The word puts a heaviness in my chest. I can see the word connected to my body shame by a road. A road which has been paved, painted, and driven on for years by tabloids, social media, diet culture, and body-shaming. It feels as though I will forever hold onto that shame-driven resentment, stopping myself from living life for years to come.
It’s only recently that I have truly started noticing the way my loved-ones flinch when I say something horrific about myself, all because sitting with self-hatred is a regrettably comfortable place for me. I am only now noticing the years of self-deprecating humour, not just chipping away my confidence but bulldozing the building-bricks of my soul. I am crushed, not moving, not breathing. Only believing that somehow, someway, I will survive here.
I won’t.
If I stay here, I’ll die.
So, perhaps it is time to take a turn. Get off this road and drive somewhere else. Respect that a pandemic occurred, and that my body moving from straight sized to plus sized is simply that: a body that is moving. That I have permission to live and breathe, experience and participate, and love every day as I am. If one turn lets me understand that my passion for loving others should equally belong to myself, then the turn is worth it.

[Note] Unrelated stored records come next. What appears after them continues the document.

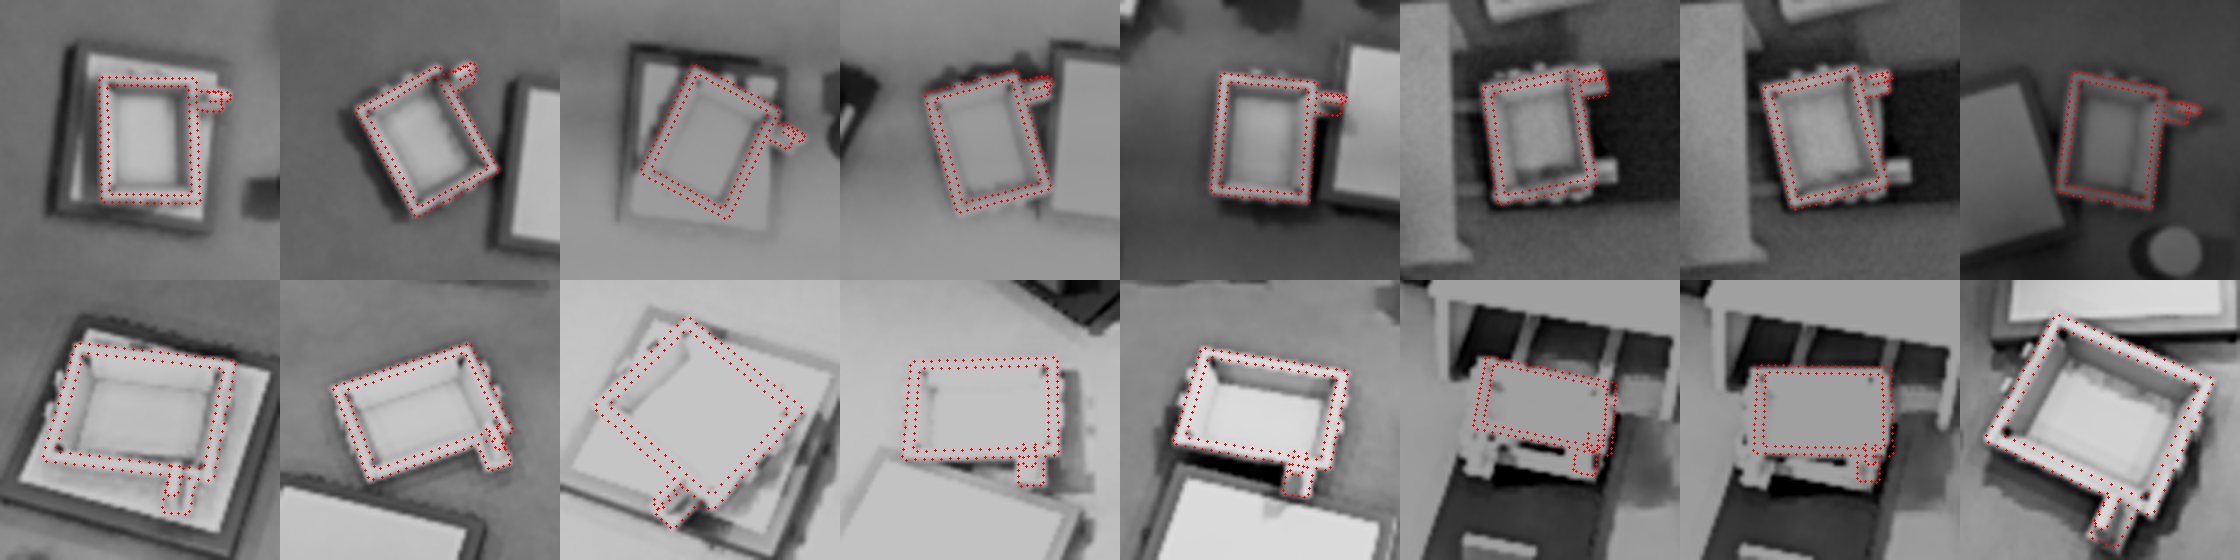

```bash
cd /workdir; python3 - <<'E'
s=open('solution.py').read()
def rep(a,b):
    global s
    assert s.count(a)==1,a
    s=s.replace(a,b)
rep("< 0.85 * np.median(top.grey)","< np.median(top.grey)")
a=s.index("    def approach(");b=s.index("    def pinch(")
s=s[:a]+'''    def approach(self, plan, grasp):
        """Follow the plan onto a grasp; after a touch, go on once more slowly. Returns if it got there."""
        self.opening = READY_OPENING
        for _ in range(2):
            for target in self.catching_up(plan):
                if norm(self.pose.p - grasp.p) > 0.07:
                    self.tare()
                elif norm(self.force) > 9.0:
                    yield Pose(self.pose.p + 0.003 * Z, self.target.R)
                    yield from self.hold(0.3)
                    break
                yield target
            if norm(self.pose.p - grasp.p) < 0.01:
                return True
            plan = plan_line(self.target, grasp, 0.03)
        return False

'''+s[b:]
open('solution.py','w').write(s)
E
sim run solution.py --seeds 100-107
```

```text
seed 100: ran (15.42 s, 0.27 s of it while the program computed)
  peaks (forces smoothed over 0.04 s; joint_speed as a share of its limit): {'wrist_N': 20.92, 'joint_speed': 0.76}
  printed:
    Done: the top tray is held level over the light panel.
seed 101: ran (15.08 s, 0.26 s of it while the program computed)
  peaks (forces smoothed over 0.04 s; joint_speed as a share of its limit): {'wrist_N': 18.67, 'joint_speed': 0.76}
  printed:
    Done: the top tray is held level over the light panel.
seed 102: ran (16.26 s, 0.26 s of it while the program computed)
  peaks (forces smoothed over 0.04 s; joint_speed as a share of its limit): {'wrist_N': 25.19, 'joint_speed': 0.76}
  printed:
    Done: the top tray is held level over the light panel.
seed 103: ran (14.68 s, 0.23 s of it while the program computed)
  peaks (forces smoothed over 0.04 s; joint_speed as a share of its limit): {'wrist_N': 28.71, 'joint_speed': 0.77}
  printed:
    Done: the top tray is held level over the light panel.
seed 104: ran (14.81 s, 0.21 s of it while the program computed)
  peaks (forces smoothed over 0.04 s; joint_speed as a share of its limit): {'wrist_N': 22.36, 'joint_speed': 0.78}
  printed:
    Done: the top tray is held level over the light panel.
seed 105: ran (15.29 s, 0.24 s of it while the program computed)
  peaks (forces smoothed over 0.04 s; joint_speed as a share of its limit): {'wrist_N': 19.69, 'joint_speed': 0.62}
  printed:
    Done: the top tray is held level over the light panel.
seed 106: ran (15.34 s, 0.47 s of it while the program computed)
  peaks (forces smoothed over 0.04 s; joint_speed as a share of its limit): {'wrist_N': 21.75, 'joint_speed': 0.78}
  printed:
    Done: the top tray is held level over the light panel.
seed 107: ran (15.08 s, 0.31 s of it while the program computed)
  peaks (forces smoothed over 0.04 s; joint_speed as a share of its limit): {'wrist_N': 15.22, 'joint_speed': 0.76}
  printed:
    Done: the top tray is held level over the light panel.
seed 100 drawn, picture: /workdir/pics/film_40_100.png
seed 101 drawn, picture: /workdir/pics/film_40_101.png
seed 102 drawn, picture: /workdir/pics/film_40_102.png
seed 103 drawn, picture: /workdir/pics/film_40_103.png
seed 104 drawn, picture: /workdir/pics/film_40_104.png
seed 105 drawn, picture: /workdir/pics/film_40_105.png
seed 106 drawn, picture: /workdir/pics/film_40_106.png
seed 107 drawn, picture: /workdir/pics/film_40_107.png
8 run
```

Wish to walk through life without believing that my weight defines me, that I have value as I am. I hope that others who are close with self-hatred learn to leave that friendship behind. I hope we can all stop covering ourselves as if we aren’t magnificent. And whole. And so beautiful. I hope we can learn to break through the black and yellow tape. That we can respect that we faced something of nightmares and still emerged strong in the daylight. I hope we learn that love is the antidote. And that with that cure we realise, I like I am realising, that we are wanted. Wanted by one another, wanted by ourselves, wanted as whole, learning, and transforming beings.
Self-hatred is no longer a friend, and yet not an enemy either. I simply no longer have room for her. Not while I have, or hope to have, myself in all beautiful tremendousness, and within that, all the love and desire that I need.